Roy Dipankar, Pandit Rahul
Department of Mathematics, Indian Institute of Science, Bangalore 560012, India.
Centre for Condensed Matter Theory, Department of Physics, Indian Institute of Science, Bangalore 560012, India.
Phys Rev E. 2020 Mar;101(3-1):030103. doi: 10.1103/PhysRevE.101.030103.
Tracy-Widom and Baik-Rains distributions appear as universal limit distributions for height fluctuations in the one-dimensional Kardar-Parisi-Zhang (KPZ) stochastic partial differential equation (PDE).

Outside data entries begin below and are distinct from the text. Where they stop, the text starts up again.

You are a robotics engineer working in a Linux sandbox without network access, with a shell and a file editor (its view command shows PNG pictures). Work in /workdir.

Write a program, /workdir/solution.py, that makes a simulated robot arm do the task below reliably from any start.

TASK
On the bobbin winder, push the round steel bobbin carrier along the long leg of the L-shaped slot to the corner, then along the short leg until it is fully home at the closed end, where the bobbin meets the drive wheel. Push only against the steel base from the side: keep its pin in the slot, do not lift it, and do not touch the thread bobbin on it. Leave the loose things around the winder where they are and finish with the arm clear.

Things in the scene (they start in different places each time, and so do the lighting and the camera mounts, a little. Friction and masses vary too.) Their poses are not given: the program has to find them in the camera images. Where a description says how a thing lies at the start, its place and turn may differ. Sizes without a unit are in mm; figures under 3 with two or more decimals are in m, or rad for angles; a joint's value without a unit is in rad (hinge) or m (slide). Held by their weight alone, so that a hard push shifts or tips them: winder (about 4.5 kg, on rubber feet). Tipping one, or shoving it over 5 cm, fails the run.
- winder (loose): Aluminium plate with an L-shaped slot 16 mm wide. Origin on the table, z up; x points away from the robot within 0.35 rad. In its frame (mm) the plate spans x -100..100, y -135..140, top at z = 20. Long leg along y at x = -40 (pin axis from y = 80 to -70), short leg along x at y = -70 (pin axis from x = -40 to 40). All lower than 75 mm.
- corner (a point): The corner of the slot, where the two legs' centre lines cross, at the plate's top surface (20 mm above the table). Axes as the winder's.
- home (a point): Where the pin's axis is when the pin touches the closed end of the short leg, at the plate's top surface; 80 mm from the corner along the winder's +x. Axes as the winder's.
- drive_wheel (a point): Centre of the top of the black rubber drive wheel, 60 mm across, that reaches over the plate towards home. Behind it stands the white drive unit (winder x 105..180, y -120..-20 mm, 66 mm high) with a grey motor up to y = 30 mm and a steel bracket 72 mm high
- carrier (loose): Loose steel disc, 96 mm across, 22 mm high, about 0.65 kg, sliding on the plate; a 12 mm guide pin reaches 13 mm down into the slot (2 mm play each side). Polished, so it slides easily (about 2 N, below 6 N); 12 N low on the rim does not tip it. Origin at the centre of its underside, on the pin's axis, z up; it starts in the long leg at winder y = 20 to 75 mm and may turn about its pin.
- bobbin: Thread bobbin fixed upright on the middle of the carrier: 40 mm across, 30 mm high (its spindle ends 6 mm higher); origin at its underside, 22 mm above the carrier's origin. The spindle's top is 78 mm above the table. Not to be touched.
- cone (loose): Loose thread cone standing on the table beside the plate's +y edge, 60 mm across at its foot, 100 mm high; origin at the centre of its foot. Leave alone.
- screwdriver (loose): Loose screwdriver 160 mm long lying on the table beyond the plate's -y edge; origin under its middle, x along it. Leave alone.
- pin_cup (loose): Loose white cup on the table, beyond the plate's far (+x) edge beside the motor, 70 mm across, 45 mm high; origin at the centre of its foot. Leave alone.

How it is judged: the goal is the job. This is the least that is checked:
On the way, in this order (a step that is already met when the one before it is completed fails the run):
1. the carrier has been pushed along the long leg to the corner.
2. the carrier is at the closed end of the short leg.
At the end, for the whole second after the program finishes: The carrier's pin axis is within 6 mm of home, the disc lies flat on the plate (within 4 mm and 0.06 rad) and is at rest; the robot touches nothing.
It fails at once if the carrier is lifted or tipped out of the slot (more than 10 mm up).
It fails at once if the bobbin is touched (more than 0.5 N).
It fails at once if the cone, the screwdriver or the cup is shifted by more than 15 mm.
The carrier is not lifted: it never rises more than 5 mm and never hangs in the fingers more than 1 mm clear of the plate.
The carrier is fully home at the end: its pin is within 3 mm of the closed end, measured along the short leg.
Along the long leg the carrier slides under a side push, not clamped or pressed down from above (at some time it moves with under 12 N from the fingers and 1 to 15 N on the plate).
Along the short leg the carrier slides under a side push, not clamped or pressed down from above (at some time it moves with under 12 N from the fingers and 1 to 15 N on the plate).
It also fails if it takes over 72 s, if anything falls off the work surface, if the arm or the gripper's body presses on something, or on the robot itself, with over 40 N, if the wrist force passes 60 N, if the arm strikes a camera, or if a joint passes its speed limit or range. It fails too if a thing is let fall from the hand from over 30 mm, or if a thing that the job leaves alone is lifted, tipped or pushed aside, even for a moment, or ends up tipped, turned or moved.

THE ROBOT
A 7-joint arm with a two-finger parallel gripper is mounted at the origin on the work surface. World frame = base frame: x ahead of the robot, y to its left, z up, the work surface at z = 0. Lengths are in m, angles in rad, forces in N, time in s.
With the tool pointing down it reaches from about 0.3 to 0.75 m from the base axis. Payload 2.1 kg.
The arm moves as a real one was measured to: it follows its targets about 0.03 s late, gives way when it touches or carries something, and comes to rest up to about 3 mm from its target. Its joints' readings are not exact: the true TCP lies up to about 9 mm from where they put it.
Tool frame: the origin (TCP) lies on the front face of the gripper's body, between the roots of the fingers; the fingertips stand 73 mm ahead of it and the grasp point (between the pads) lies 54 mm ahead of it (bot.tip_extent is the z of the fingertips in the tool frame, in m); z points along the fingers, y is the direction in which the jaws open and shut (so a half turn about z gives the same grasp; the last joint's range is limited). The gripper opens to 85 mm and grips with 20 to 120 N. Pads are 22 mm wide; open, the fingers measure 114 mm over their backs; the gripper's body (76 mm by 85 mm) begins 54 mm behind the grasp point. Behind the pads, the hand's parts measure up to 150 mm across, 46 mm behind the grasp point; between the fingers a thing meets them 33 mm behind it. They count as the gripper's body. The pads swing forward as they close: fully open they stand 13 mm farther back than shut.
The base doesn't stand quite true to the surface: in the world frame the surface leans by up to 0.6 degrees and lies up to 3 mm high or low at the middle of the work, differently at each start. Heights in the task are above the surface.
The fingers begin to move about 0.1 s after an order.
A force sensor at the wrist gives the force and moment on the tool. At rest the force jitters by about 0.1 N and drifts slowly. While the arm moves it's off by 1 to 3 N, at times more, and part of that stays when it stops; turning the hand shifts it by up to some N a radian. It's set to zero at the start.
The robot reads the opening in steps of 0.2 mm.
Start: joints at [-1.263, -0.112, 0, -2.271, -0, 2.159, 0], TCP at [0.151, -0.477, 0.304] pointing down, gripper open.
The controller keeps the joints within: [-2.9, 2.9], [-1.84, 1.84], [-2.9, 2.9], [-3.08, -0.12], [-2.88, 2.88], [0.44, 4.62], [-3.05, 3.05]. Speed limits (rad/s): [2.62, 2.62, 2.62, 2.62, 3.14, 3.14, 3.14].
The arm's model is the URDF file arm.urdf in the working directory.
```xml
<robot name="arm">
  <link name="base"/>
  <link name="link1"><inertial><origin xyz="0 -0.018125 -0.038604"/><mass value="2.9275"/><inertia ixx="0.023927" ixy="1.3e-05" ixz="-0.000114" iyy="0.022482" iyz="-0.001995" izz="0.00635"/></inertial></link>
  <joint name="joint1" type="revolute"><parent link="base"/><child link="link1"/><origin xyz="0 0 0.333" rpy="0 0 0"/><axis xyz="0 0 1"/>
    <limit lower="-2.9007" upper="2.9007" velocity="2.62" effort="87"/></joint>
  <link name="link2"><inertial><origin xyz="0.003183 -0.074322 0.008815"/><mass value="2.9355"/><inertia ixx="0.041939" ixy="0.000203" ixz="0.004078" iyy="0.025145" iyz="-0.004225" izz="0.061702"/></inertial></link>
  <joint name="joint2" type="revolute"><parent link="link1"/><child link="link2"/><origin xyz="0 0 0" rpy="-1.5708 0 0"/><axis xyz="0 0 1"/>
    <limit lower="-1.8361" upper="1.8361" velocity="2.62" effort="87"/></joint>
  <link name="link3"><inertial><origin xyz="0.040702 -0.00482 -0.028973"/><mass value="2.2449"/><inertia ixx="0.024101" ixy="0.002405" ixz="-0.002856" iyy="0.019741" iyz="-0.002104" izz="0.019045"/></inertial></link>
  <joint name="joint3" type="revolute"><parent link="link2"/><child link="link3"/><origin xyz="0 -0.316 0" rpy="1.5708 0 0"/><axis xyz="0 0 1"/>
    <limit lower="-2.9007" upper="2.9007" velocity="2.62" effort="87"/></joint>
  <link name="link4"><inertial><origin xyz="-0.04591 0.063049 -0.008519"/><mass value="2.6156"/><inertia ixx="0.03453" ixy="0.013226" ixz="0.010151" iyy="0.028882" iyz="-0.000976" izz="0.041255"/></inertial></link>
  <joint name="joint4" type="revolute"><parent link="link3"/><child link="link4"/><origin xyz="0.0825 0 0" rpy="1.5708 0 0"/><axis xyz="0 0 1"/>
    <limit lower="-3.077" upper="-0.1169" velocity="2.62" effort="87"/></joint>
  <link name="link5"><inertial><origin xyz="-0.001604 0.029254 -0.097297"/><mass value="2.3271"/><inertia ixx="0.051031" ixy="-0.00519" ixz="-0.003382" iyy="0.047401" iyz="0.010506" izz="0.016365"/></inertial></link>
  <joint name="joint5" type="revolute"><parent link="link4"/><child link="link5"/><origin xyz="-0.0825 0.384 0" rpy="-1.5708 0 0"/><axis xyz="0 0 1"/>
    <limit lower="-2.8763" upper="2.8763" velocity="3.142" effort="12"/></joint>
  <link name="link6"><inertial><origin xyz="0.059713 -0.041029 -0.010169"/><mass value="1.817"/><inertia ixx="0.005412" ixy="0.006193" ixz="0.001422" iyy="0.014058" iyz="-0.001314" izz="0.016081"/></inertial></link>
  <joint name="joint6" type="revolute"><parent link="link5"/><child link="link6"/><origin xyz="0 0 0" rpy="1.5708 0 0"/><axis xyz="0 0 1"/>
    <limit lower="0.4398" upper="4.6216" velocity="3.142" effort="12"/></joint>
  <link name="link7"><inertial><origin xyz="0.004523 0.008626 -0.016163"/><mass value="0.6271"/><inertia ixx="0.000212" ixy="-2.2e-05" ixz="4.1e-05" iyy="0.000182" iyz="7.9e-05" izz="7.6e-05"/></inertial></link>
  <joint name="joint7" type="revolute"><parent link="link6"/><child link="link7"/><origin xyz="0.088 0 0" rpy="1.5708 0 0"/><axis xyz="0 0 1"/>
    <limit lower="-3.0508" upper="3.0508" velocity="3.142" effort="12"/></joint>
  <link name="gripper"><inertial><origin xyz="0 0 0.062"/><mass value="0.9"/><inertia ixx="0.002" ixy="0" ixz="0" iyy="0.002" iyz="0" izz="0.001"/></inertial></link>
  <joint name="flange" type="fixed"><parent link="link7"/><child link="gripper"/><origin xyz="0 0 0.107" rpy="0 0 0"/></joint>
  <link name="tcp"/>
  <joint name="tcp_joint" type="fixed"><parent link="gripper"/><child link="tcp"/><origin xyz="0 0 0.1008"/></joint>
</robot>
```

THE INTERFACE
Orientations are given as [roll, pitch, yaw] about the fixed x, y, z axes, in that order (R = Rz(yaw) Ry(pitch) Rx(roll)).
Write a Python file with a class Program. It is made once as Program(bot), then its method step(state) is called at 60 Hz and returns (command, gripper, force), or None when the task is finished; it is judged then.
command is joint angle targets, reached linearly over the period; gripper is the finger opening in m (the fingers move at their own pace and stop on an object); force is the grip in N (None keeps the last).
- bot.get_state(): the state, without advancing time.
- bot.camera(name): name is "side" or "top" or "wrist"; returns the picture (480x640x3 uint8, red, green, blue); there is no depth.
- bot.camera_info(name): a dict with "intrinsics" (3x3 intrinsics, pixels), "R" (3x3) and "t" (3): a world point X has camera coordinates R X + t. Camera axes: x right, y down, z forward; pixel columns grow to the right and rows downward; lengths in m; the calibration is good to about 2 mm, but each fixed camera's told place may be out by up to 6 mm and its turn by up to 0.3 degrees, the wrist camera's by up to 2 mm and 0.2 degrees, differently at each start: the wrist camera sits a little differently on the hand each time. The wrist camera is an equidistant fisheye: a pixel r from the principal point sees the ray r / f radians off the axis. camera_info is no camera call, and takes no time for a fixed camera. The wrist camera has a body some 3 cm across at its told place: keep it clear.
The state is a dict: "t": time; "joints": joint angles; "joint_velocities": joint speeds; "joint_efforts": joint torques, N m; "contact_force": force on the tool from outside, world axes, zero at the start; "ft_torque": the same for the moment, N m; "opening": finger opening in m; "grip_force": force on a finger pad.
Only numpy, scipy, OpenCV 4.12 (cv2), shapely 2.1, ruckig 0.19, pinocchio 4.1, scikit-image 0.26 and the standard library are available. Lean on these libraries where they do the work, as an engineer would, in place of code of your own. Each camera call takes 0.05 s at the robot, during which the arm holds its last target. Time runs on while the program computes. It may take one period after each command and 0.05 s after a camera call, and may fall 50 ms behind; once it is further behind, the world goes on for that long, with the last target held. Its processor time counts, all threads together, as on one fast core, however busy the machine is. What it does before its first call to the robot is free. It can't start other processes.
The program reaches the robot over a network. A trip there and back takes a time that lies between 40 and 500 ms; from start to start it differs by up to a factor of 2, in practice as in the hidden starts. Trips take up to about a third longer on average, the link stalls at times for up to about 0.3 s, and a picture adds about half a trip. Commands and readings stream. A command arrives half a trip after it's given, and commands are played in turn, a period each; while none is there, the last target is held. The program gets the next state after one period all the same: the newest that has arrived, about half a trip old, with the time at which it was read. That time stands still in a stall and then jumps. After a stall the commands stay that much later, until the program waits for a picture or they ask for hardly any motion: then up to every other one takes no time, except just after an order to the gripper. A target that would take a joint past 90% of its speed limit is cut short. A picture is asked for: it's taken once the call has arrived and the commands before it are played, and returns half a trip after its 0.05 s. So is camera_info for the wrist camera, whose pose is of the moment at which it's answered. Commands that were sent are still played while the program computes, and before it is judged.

We obtain the same universal distributions in the spatiotemporally chaotic, nonequilibrium, but statistically steady state of the one-dimensional Kuramoto-Sivashinsky (KS) deterministic PDE, by carrying out extensive pseudospectral direct numerical simulations to obtain the spatiotemporal evolution of the KS height profile h(x,t) for different initial conditions. We establish, therefore, that the statistical properties of the one-dimensional (1D) KS PDE in this state are in the 1D KPZ universality class.
特雷西 - 威多姆分布和baik - 雷恩斯分布作为一维 Kardar - Parisi - Zhang(KPZ)随机偏微分方程(PDE)中高度涨落的通用极限分布出现。通过进行广泛的伪谱直接数值模拟,以获得不同初始条件下Kuramoto - Sivashinsky(KS)确定性PDE的时空演化,我们在一维KS确定性PDE的时空混沌、非平衡但统计稳定状态中得到了相同的通用分布。因此,我们确定处于这种状态的一维(1D)KS PDE的统计特性属于1D KPZ普适类。